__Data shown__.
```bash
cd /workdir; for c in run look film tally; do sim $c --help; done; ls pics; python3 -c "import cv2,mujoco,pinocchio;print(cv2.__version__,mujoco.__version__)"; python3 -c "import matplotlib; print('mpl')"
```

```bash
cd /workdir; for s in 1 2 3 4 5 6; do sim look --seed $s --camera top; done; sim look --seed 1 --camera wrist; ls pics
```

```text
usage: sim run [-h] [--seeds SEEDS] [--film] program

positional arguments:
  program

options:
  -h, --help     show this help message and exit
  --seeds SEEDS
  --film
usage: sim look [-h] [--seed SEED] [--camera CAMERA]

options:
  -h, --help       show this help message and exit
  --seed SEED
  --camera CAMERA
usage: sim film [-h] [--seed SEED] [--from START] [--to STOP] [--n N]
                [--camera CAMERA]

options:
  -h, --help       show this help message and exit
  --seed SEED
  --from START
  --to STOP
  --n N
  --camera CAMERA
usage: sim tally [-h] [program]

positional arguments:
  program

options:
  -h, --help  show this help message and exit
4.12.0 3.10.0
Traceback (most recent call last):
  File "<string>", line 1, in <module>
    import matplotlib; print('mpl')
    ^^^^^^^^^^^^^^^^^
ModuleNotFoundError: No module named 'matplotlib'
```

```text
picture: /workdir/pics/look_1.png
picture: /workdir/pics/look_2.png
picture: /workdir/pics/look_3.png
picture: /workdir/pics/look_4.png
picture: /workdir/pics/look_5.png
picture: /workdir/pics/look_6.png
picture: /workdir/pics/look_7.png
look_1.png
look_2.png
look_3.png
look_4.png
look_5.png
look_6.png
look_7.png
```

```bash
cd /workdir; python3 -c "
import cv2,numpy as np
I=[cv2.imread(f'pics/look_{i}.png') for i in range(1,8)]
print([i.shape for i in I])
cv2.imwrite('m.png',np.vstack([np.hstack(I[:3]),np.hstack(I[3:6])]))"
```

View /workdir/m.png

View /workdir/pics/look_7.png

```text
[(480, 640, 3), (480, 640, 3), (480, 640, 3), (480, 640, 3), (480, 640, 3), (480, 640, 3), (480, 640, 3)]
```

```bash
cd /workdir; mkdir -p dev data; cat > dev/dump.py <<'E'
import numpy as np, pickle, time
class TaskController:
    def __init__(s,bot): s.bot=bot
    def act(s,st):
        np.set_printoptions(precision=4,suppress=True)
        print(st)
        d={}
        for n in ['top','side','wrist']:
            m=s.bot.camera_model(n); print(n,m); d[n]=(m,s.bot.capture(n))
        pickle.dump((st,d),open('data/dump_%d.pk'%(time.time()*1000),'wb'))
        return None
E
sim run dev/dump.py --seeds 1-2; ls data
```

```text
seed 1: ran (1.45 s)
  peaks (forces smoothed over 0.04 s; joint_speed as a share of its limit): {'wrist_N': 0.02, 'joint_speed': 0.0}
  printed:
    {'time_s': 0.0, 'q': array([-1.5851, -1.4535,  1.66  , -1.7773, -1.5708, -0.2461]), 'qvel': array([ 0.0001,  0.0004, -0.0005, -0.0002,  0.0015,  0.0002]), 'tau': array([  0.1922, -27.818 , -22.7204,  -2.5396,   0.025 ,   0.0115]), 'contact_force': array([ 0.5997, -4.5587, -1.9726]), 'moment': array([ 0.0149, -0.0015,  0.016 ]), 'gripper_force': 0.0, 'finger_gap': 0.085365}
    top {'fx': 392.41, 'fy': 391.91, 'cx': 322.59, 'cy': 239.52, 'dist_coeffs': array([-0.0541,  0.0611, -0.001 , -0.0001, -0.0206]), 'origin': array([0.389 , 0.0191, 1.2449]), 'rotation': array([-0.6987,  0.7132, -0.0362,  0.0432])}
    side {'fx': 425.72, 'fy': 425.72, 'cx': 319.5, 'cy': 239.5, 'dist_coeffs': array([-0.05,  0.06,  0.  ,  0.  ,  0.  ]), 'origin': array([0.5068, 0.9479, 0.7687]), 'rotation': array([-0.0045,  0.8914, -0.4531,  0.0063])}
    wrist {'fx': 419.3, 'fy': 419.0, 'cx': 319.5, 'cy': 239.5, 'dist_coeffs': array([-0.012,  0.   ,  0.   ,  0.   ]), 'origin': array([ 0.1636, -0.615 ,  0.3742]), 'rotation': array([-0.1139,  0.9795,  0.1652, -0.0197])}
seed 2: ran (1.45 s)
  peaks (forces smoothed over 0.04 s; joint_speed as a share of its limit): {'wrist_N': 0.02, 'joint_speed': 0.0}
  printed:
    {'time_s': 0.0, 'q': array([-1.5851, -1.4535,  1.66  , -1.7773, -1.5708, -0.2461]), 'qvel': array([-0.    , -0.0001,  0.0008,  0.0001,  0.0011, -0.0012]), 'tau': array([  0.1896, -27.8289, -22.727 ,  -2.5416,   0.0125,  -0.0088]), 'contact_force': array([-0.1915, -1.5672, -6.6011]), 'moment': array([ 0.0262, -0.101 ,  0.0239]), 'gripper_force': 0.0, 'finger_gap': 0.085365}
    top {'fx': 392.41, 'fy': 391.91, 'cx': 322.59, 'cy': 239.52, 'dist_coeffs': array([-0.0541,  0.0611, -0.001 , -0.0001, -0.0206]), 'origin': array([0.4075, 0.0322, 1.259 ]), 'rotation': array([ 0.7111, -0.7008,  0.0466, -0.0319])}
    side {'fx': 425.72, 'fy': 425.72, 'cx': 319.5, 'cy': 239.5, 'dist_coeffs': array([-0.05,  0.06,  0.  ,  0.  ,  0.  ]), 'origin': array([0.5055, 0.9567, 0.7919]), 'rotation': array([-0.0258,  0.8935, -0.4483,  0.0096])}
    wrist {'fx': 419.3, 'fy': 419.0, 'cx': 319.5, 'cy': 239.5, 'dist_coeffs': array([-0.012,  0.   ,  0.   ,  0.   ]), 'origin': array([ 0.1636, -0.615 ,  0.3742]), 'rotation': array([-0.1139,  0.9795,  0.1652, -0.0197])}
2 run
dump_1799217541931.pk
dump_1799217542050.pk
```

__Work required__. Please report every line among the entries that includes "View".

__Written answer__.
View /workdir/m.png
View /workdir/pics/look_7.png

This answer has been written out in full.